The Caribbean historian Dr Philip Sherlock posited that ‘There is no country called the West indies … History and geography have combined in the Caribbean to make an island the symbol of national identity, a country whose frontiers were clearly marked out by the shoreline’ (Sherlock 1966, 7). The eponymous 1959 Federation Day Exhibition on Aspects of the History of the West indies, designed by Dr Elsa Goveia, a young advocate/historian based at the department of history on the Mona campus of the University of the West indies, was therefore expressly concerned to demonstrate the valid historical basis upon which a ‘Caribbean’ community and identity could be constructed out of the shared experience of historical dislocation, deculturation and disempowerment. She consciously sought opportunities to address public knowledge about issues of community and identity and, in her extensive introduction to the 1959 exhibit, goveia initiated the first consciously Anglophone Caribbean attempt at historical reconstruction as a form of identity-creation.

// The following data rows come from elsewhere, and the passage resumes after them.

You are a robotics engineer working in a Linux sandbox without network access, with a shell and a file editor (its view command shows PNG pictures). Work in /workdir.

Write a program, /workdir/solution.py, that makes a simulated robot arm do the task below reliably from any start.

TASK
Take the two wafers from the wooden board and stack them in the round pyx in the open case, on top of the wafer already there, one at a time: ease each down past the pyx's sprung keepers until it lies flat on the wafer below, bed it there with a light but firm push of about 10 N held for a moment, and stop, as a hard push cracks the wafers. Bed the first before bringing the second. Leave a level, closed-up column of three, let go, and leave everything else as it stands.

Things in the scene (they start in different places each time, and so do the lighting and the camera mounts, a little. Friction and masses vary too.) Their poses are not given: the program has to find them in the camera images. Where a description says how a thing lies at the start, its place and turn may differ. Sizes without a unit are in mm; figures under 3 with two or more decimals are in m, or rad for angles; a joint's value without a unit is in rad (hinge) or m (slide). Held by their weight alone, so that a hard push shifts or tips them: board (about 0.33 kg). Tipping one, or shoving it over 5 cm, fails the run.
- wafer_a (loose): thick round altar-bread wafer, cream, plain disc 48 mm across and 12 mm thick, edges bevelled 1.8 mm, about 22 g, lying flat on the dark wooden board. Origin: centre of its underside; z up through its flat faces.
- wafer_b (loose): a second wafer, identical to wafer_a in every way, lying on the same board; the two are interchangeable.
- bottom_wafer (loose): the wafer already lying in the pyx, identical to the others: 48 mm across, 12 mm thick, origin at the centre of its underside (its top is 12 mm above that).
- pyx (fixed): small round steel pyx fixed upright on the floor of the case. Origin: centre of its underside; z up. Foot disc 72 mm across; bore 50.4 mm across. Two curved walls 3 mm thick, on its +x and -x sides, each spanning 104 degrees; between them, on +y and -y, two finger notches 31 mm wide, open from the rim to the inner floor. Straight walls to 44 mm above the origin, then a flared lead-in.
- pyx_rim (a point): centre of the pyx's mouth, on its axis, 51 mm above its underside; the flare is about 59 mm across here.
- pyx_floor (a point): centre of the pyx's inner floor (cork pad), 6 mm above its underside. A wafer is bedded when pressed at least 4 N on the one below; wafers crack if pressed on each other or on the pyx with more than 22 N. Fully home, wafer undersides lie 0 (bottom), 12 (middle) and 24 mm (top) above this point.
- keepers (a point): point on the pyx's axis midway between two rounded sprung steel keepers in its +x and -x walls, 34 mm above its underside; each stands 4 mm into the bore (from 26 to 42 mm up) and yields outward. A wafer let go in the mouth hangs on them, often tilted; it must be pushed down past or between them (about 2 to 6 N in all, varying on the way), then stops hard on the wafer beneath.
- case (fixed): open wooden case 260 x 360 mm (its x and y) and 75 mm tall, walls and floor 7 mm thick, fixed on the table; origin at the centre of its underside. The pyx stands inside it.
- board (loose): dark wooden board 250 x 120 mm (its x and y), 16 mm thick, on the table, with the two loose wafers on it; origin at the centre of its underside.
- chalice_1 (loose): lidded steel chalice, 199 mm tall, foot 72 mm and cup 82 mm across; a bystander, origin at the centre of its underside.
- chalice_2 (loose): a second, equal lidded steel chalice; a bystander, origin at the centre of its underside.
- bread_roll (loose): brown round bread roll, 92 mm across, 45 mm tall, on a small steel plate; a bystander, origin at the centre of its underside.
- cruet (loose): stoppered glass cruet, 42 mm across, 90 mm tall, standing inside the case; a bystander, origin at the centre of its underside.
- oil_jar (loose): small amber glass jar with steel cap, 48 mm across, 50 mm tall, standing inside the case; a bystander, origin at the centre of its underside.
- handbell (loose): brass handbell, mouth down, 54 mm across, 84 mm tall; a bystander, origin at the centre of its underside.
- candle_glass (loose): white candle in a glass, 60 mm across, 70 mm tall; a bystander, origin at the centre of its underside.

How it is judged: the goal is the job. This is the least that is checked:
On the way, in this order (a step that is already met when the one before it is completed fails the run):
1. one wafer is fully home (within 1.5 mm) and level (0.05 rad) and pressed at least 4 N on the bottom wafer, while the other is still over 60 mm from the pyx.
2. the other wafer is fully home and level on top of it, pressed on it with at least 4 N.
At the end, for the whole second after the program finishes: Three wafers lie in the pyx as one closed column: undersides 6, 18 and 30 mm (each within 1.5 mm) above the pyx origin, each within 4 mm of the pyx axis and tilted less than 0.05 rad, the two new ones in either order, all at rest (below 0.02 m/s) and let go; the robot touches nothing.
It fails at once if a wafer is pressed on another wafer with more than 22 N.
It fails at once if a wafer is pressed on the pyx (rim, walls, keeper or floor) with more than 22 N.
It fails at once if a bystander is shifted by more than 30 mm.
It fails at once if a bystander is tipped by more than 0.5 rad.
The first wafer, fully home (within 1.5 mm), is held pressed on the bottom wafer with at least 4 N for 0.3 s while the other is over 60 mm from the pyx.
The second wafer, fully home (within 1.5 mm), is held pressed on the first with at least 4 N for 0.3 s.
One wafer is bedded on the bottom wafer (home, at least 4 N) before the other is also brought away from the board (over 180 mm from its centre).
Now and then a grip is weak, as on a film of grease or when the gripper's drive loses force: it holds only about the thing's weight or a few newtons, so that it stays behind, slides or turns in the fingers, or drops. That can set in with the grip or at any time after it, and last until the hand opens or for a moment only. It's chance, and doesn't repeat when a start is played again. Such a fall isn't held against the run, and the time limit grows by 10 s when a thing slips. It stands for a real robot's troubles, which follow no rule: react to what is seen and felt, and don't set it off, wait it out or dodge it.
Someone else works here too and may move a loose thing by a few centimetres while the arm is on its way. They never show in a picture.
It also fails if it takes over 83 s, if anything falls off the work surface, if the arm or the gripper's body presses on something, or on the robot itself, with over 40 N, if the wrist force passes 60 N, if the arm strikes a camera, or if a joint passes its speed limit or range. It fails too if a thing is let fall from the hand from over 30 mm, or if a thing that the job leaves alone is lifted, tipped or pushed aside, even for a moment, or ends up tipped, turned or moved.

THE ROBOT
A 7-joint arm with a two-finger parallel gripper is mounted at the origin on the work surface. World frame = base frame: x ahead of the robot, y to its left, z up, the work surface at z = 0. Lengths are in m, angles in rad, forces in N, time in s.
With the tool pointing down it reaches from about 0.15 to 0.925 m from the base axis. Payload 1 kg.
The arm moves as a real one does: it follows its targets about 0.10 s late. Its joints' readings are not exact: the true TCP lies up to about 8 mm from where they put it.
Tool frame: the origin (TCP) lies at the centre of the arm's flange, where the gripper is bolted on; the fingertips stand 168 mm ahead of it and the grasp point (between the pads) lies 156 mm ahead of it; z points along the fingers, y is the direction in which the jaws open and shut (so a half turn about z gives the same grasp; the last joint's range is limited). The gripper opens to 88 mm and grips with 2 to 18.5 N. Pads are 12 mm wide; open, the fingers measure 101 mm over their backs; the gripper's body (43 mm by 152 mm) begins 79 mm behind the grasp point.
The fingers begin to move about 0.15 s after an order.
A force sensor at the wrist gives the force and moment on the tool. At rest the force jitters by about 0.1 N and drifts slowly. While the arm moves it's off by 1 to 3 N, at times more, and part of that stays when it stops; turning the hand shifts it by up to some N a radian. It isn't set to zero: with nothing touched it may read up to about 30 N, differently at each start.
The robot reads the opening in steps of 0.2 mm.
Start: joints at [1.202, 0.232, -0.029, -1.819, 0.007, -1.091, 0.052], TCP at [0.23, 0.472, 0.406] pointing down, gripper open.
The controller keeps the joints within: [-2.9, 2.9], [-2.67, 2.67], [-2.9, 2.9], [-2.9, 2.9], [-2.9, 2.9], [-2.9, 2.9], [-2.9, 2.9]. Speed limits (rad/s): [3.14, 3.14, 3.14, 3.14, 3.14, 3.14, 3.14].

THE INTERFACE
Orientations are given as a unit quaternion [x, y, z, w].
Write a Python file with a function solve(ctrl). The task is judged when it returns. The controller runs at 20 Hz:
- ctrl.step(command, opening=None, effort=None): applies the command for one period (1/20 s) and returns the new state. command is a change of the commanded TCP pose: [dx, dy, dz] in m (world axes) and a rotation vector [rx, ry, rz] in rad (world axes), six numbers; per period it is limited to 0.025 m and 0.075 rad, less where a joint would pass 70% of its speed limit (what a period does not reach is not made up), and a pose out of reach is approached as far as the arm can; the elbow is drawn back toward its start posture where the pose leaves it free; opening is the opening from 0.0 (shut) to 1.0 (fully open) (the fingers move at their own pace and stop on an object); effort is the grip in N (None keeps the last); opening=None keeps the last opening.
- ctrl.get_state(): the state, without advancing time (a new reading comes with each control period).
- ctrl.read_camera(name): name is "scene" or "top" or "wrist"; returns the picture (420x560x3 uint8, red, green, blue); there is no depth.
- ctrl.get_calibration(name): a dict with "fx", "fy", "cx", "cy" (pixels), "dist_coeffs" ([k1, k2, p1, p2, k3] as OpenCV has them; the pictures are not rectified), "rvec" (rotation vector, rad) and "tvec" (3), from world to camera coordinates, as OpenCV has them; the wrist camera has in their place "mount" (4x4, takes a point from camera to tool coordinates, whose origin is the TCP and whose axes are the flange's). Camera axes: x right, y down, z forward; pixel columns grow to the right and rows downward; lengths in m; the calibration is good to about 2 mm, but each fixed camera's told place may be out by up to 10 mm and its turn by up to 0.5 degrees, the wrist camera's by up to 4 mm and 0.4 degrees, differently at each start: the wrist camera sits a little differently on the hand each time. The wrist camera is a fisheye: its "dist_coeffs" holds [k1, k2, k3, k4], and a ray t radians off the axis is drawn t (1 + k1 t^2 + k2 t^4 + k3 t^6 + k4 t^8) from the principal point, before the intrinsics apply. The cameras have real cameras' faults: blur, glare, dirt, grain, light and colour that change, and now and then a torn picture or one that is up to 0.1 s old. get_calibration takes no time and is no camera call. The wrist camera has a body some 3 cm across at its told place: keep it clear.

In a seminal reinterpretation and restatement of the history of the British West Indies, Goveia recognised the opportunity this process provided to address the disenfranchisement which she saw had compromised the identity of generations within the region which they inhabited. She proposed that in order to achieve a greater degree of control after centuries of subordination to Great Britain:

It is therefore important to ask what this nation is. If it includes all the people of the federation, the national government is the government of the Federation … Changes of government will be meaningless until we have settled the fundamental problem of our national identity. In the earlier struggle for our political rights, it was perhaps enough to be anti-British. Now that we face Independence and the immense problems which it will bring, it has become absolutely essential that we should know whether we are West Indians. (Goveia 1959, 40)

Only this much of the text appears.